The Article
Hasaan vs The Cymbal on Speakers Corner
26th June 2019
Title: The Max Roach Trio featuring the Legendary Hasaan
Label: Speakers Corner
It’s an intriguing album. Partly because Hasaan’s name is emblazoned upon the sleeve, retaining a larger font size even compared to Roach’s own name on the self-same sleeve. The inference is that this LP is not only a work of note but that Hasaan is also a man to be noted.
And Hasaan was who exactly? He was a pianist, his stock in trade. The other reason for the intrigue is that this is Hasaan Ibn Ali’s (originally William Henry Langford, Jr) only album release. There is tell of other unreleased recordings out there…somewhere.
If you need a hook to hang this album on, you could say that Hasaan reflects tones from Thelonious Monk but principally the dissonant stylings of the tragically little-known Elmo Hope.

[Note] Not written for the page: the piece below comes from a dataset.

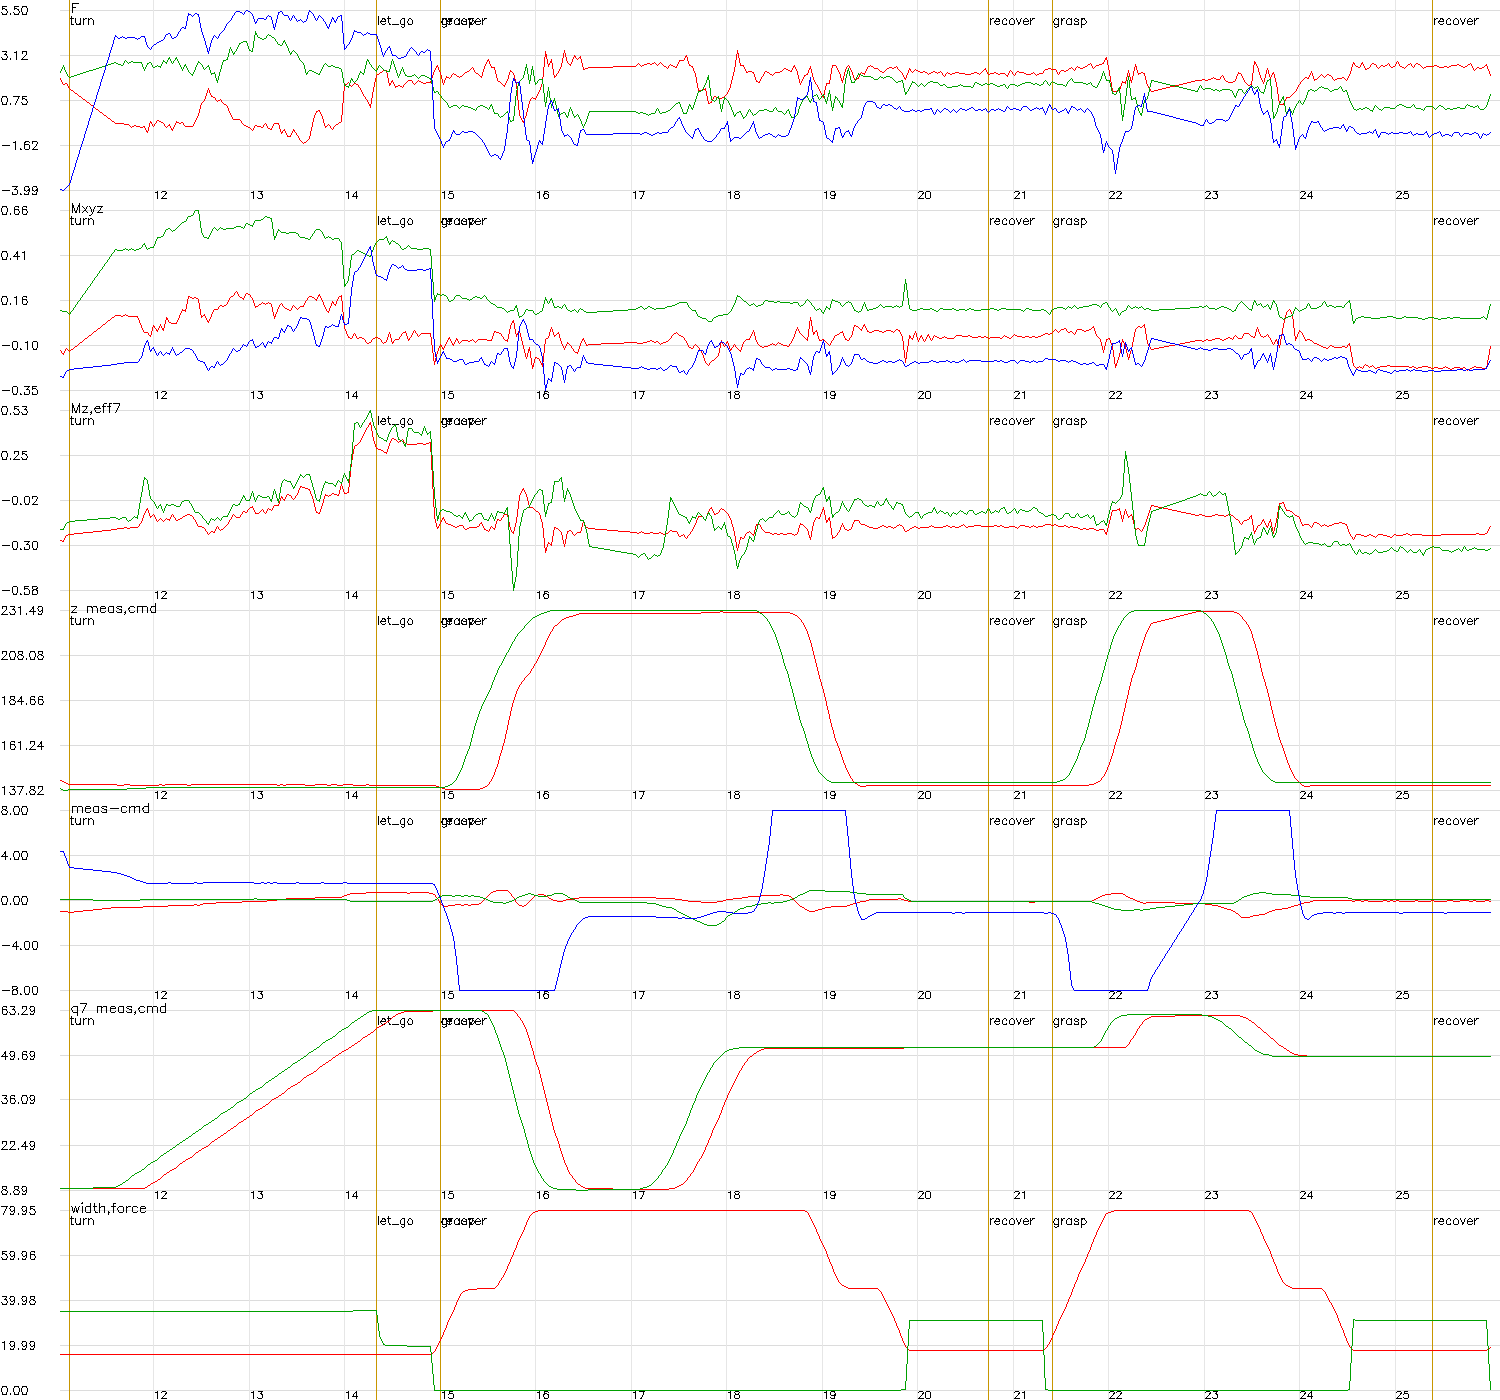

But before we get to the music itself, let’s not forget Roach. A consummate jazz drummer, who turned away from using the bass drum as a point of grammar, instead relying on the ride cymbal, Roach tended to use the more powerful drums as a tool to express both shock value and to make a particular sonic point. Which is not to say that he was a stranger to silence, the latter was also part of his effective armoury.

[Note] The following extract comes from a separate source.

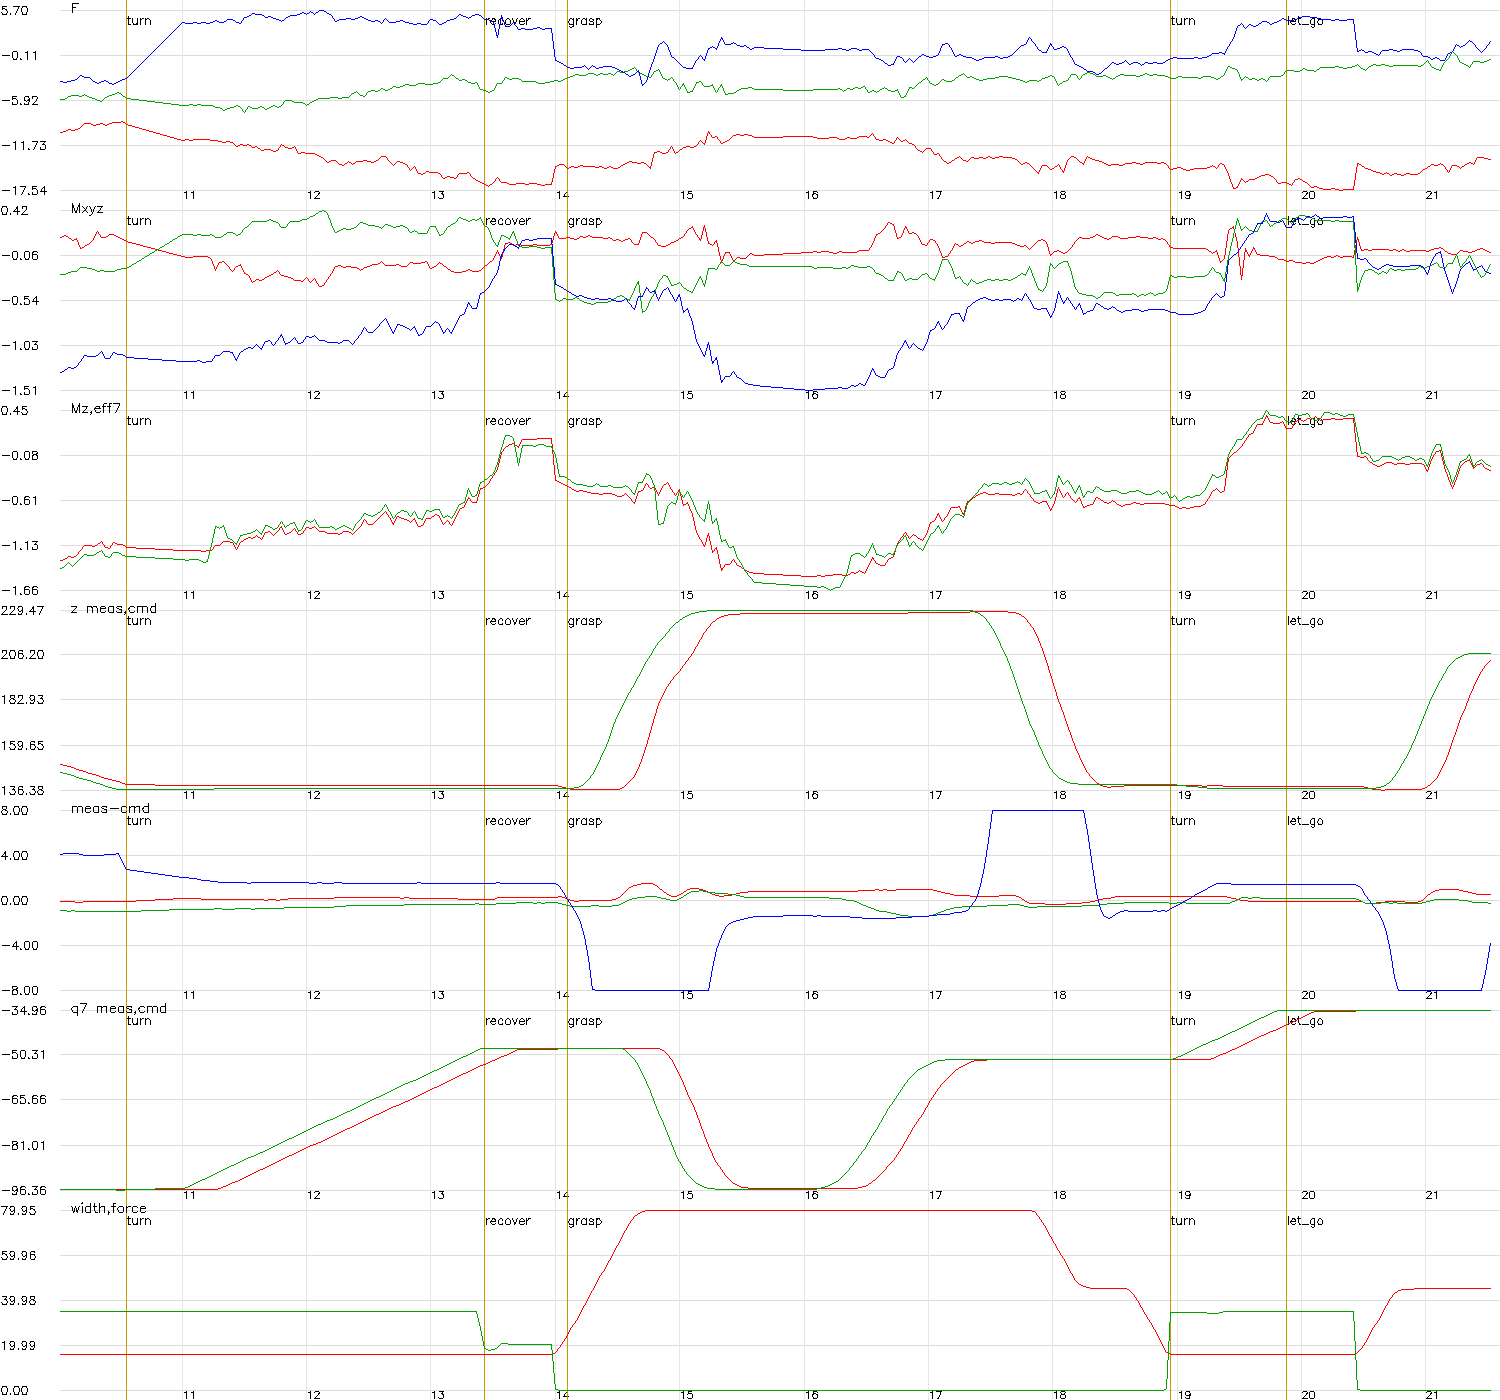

The mastering on this LP is beautifully layered and structured. Take the Roach drum kit. His signature cymbal is way out front. That’s where the attention is, the rest of the drums are piled into a corner until required. Hasaan, on the other hand, is the meat in the sandwich on this LP. His work is dense, complex, melody is never deserted but his imagination kicks in all over the place and his keys interweave to create sonic architecture of the most compound kind, often with that cymbal in tow.
This album, originally released in 1965 with Art Davis on bass (and don’t ignore that bass man, man, he’s the glue for the entire LP) is often a playful tussle, sometimes a playful tangle. Piano versus cymbal. Like two young squirrels chasing each other around a field, darting, changing direction at unexpected times, angles are formed and collapsed. The ear delights in the patterns formed and the tempos changed. And don’t see Hasaan as the singular avant here. The man was clever but Roach sticks with him all of the way. He ain’t no slouch either, you know.